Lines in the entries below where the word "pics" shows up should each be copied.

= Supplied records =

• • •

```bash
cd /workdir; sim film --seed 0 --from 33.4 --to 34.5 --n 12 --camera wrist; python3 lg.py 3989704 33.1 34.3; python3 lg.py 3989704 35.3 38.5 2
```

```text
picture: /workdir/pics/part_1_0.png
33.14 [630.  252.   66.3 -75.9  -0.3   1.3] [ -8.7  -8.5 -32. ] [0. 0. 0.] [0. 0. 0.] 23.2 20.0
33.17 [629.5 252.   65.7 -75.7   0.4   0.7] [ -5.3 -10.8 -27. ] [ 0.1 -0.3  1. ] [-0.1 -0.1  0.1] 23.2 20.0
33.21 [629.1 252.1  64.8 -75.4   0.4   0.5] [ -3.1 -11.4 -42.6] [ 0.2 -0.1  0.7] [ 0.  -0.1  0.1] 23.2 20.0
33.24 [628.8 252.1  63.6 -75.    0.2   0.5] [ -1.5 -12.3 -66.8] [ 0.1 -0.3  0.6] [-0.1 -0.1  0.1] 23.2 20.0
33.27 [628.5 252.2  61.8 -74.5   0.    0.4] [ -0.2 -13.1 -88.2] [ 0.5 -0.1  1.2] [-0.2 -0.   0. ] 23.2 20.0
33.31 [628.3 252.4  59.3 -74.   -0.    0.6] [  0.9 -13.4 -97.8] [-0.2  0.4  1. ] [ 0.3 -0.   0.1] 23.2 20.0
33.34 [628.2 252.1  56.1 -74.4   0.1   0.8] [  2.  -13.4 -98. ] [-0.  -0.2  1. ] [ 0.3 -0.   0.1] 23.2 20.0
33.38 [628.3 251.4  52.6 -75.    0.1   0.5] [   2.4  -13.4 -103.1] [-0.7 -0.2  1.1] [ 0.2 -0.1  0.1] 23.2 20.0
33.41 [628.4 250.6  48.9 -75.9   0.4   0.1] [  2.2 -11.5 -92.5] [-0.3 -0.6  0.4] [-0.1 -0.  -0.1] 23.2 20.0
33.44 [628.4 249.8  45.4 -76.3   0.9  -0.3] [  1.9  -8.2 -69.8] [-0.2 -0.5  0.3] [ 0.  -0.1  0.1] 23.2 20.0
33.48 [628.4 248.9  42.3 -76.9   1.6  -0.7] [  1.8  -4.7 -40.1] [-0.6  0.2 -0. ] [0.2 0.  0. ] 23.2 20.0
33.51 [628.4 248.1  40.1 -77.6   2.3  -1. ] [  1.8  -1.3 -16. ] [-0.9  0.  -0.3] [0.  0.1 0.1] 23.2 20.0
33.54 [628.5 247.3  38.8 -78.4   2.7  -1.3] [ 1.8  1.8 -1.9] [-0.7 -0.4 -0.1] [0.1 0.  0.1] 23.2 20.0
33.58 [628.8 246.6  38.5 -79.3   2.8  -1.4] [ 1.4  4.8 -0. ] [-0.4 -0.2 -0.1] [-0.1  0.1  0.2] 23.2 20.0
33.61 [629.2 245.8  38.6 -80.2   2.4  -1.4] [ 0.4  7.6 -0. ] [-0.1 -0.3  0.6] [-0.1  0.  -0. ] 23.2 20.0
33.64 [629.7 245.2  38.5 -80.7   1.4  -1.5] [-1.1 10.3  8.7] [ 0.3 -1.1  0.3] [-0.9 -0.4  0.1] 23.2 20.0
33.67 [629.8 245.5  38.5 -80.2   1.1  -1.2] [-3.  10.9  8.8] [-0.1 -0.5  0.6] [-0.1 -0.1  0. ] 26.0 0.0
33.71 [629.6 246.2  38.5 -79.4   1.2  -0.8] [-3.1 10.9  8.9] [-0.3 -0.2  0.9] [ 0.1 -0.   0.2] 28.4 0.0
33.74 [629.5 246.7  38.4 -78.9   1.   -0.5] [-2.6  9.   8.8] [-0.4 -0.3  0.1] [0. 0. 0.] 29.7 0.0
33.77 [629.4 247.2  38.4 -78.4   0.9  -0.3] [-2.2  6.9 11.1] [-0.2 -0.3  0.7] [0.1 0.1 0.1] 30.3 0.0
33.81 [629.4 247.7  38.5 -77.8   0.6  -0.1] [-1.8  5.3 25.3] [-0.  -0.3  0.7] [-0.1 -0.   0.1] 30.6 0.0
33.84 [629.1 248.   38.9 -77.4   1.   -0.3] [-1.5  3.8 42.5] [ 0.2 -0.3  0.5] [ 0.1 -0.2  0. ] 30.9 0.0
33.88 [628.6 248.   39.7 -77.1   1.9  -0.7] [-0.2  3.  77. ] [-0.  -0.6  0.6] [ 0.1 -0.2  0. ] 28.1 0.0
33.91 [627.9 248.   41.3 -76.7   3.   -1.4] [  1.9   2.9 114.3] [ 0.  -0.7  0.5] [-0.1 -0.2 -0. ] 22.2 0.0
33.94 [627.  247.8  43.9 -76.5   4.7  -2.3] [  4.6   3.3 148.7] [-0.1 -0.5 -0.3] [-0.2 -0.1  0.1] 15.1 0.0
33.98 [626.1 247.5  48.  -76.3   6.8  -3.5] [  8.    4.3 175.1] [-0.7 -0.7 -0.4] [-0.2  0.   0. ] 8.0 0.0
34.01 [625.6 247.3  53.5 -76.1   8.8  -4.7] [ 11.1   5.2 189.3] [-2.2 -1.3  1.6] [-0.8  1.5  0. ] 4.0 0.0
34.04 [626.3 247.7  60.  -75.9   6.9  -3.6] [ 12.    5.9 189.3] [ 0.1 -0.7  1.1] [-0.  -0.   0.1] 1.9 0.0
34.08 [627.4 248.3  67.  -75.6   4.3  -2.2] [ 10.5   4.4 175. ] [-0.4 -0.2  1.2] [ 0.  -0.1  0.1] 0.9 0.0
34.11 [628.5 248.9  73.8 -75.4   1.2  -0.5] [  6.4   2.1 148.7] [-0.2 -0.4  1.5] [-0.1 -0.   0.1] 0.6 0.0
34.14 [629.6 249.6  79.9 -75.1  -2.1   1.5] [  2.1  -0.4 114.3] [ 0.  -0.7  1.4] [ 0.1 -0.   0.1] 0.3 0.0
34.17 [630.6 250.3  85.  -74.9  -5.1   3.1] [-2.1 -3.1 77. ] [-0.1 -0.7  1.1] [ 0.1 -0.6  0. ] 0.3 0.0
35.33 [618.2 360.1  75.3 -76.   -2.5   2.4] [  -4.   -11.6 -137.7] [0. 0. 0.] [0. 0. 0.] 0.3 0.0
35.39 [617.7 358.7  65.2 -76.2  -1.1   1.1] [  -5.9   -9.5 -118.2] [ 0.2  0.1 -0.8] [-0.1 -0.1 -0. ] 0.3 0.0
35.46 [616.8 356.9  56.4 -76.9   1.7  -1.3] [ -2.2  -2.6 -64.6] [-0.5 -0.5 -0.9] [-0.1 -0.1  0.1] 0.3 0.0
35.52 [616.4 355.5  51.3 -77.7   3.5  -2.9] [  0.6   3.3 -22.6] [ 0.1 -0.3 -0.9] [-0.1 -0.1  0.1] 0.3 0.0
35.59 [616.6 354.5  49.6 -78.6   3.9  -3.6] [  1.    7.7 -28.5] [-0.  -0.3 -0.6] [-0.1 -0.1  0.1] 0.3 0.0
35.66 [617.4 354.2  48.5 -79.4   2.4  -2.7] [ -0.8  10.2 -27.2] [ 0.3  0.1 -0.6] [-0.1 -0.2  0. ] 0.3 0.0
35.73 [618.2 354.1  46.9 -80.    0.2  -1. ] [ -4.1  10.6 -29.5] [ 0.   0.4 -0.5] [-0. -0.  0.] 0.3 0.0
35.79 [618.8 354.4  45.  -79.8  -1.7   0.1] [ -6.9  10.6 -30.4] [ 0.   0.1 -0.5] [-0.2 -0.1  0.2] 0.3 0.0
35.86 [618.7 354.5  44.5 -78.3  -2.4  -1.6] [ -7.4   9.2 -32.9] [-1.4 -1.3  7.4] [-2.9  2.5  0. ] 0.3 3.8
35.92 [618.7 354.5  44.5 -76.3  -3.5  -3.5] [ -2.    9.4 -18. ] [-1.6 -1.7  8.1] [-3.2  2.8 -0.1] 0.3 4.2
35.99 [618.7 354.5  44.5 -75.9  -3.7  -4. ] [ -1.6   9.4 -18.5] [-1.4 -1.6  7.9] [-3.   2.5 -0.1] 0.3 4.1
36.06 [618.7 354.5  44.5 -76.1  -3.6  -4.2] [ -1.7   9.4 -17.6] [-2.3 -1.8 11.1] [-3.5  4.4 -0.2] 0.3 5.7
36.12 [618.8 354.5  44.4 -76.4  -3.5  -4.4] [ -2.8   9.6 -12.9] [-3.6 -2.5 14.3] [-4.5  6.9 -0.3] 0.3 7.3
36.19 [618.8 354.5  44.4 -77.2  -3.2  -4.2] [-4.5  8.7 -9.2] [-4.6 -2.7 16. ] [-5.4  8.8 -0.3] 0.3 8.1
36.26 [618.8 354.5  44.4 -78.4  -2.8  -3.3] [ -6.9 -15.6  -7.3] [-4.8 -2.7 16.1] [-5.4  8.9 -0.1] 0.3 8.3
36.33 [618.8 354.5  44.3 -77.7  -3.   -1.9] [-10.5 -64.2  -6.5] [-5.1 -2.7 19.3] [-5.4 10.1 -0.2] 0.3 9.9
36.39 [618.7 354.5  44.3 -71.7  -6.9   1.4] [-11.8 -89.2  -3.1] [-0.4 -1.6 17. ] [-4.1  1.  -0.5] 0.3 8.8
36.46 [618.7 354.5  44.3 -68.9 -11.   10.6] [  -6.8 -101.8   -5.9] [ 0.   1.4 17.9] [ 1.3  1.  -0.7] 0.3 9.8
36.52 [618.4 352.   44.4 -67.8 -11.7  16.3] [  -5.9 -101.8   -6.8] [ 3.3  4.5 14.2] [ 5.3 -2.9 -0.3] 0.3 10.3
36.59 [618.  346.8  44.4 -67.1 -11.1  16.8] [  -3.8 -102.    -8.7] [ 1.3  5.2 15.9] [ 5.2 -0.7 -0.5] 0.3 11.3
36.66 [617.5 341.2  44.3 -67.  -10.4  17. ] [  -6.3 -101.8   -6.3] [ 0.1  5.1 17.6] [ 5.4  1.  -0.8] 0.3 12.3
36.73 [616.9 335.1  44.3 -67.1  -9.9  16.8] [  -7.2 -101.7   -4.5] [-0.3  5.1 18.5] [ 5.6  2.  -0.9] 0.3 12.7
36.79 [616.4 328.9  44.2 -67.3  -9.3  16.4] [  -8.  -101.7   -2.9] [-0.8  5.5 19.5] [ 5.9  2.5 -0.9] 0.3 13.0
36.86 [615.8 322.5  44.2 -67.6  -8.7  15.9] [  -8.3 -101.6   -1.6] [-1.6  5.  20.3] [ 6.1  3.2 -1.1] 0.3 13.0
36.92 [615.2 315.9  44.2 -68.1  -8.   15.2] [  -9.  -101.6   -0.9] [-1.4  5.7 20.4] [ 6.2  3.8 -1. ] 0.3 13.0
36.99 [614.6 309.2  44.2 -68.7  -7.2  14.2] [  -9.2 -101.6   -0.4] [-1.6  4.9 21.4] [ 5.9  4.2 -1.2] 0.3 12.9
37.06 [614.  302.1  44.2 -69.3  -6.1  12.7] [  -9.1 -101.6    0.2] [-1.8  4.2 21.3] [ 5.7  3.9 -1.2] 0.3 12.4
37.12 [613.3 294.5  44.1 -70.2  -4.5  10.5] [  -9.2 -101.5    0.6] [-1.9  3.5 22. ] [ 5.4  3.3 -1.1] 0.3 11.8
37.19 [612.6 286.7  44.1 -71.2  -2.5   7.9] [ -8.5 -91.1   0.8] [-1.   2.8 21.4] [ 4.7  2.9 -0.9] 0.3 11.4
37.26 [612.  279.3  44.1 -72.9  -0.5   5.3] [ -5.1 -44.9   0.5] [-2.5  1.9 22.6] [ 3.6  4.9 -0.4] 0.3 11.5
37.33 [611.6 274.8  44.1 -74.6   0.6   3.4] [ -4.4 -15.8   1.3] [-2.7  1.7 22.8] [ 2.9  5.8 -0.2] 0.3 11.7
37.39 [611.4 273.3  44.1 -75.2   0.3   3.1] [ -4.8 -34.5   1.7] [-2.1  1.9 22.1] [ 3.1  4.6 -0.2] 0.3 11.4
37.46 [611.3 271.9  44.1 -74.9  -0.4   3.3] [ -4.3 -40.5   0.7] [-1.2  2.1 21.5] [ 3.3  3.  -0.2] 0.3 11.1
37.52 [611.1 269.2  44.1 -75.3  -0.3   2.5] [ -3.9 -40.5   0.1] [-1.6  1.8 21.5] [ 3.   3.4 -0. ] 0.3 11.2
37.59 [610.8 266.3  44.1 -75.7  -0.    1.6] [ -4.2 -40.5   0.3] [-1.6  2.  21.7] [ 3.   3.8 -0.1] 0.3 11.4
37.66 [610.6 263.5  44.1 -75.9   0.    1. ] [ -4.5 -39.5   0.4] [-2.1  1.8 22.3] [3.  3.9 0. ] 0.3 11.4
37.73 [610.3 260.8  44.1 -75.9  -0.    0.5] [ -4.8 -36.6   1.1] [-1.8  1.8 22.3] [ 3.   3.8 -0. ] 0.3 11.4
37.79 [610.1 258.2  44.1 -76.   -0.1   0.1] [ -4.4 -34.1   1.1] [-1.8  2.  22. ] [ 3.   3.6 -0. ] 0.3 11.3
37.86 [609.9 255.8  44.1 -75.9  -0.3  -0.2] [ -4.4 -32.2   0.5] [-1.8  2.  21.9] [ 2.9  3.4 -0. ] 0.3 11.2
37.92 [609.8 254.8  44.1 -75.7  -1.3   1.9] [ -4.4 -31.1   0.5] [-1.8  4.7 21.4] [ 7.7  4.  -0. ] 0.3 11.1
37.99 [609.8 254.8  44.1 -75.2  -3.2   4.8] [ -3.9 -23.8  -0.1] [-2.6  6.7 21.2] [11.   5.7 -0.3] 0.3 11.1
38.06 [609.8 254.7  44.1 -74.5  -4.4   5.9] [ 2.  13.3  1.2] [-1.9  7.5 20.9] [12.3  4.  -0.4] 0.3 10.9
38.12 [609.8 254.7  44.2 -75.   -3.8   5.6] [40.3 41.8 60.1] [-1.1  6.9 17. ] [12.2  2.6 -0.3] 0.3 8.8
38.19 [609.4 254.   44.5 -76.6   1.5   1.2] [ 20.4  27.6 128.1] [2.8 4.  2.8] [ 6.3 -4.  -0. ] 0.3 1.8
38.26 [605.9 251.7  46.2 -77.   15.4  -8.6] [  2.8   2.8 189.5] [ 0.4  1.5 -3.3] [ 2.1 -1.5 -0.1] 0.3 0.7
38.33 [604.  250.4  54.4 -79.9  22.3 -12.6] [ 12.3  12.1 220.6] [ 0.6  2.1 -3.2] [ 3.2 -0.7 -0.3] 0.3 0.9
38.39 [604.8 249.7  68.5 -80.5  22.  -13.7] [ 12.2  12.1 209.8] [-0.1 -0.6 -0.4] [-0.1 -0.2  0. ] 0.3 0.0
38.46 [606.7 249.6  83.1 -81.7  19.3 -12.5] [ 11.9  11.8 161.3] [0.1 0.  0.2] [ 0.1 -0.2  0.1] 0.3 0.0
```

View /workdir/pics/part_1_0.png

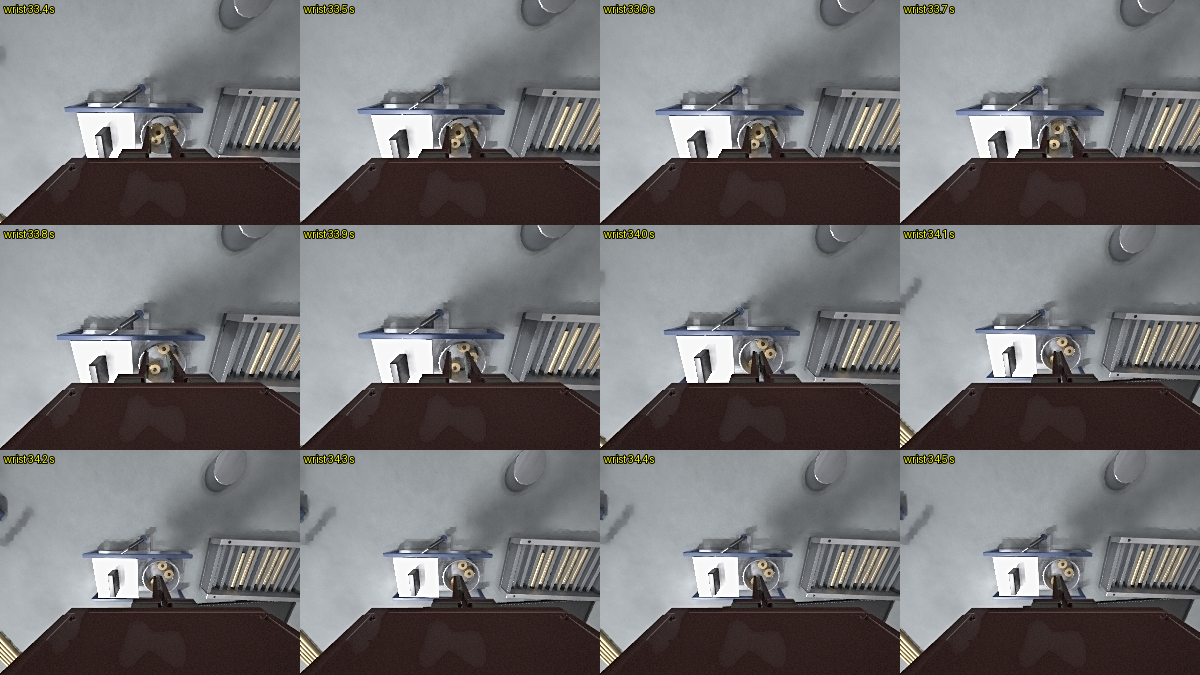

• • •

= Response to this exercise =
picture: /workdir/pics/part_1_0.png
View /workdir/pics/part_1_0.png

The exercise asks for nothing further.